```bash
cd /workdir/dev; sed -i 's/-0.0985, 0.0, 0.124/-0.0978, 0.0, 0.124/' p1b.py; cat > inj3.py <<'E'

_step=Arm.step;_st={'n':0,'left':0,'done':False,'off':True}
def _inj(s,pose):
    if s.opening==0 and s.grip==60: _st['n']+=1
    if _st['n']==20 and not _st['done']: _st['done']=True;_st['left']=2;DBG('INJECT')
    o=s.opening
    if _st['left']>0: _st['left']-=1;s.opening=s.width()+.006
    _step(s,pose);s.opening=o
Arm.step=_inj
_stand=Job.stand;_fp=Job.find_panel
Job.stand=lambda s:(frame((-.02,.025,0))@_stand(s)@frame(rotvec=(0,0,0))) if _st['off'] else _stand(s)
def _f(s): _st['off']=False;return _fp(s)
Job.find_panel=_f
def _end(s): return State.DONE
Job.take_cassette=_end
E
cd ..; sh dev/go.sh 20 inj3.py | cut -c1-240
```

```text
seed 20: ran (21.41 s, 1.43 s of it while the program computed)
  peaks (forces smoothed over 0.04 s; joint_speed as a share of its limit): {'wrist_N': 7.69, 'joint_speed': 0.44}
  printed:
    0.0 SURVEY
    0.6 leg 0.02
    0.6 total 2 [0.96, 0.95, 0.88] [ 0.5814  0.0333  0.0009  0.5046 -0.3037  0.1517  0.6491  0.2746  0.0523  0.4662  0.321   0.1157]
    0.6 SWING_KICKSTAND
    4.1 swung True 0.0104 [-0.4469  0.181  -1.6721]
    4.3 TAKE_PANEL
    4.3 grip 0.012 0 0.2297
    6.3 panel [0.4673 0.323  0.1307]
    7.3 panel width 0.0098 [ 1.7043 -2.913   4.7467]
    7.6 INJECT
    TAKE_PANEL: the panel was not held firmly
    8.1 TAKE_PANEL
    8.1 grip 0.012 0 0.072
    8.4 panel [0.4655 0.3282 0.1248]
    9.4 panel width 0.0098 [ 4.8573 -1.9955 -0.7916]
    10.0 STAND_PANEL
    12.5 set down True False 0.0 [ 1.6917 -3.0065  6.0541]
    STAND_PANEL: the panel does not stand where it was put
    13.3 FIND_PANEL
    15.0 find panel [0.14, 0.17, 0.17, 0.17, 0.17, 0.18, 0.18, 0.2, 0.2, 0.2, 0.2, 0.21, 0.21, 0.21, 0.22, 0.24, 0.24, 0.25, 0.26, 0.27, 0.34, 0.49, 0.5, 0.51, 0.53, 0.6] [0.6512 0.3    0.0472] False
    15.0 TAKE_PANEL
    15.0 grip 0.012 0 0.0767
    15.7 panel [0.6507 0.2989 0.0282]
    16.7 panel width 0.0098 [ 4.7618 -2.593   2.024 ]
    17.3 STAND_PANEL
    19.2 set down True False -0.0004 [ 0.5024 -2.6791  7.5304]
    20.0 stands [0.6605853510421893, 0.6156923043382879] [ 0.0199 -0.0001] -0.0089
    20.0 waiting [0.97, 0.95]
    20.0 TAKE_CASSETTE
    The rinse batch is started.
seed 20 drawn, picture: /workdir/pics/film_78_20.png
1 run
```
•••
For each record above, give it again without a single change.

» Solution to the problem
```bash
cd /workdir/dev; sed -i 's/-0.0985, 0.0, 0.124/-0.0978, 0.0, 0.124/' p1b.py; cat > inj3.py <<'E'

_step=Arm.step;_st={'n':0,'left':0,'done':False,'off':True}
def _inj(s,pose):
    if s.opening==0 and s.grip==60: _st['n']+=1
    if _st['n']==20 and not _st['done']: _st['done']=True;_st['left']=2;DBG('INJECT')
    o=s.opening
    if _st['left']>0: _st['left']-=1;s.opening=s.width()+.006
    _step(s,pose);s.opening=o
Arm.step=_inj
_stand=Job.stand;_fp=Job.find_panel
Job.stand=lambda s:(frame((-.02,.025,0))@_stand(s)@frame(rotvec=(0,0,0))) if _st['off'] else _stand(s)
def _f(s): _st['off']=False;return _fp(s)
Job.find_panel=_f
def _end(s): return State.DONE
Job.take_cassette=_end
E
cd ..; sh dev/go.sh 20 inj3.py | cut -c1-240
```

```text
seed 20: ran (21.41 s, 1.43 s of it while the program computed)
  peaks (forces smoothed over 0.04 s; joint_speed as a share of its limit): {'wrist_N': 7.69, 'joint_speed': 0.44}
  printed:
    0.0 SURVEY
    0.6 leg 0.02
    0.6 total 2 [0.96, 0.95, 0.88] [ 0.5814  0.0333  0.0009  0.5046 -0.3037  0.1517  0.6491  0.2746  0.0523  0.4662  0.321   0.1157]
    0.6 SWING_KICKSTAND
    4.1 swung True 0.0104 [-0.4469  0.181  -1.6721]
    4.3 TAKE_PANEL
    4.3 grip 0.012 0 0.2297
    6.3 panel [0.4673 0.323  0.1307]
    7.3 panel width 0.0098 [ 1.7043 -2.913   4.7467]
    7.6 INJECT
    TAKE_PANEL: the panel was not held firmly
    8.1 TAKE_PANEL
    8.1 grip 0.012 0 0.072
    8.4 panel [0.4655 0.3282 0.1248]
    9.4 panel width 0.0098 [ 4.8573 -1.9955 -0.7916]
    10.0 STAND_PANEL
    12.5 set down True False 0.0 [ 1.6917 -3.0065  6.0541]
    STAND_PANEL: the panel does not stand where it was put
    13.3 FIND_PANEL
    15.0 find panel [0.14, 0.17, 0.17, 0.17, 0.17, 0.18, 0.18, 0.2, 0.2, 0.2, 0.2, 0.21, 0.21, 0.21, 0.22, 0.24, 0.24, 0.25, 0.26, 0.27, 0.34, 0.49, 0.5, 0.51, 0.53, 0.6] [0.6512 0.3    0.0472] False
    15.0 TAKE_PANEL
    15.0 grip 0.012 0 0.0767
    15.7 panel [0.6507 0.2989 0.0282]
    16.7 panel width 0.0098 [ 4.7618 -2.593   2.024 ]
    17.3 STAND_PANEL
    19.2 set down True False -0.0004 [ 0.5024 -2.6791  7.5304]
    20.0 stands [0.6605853510421893, 0.6156923043382879] [ 0.0199 -0.0001] -0.0089
    20.0 waiting [0.97, 0.95]
    20.0 TAKE_CASSETTE
    The rinse batch is started.
seed 20 drawn, picture: /workdir/pics/film_78_20.png
1 run
```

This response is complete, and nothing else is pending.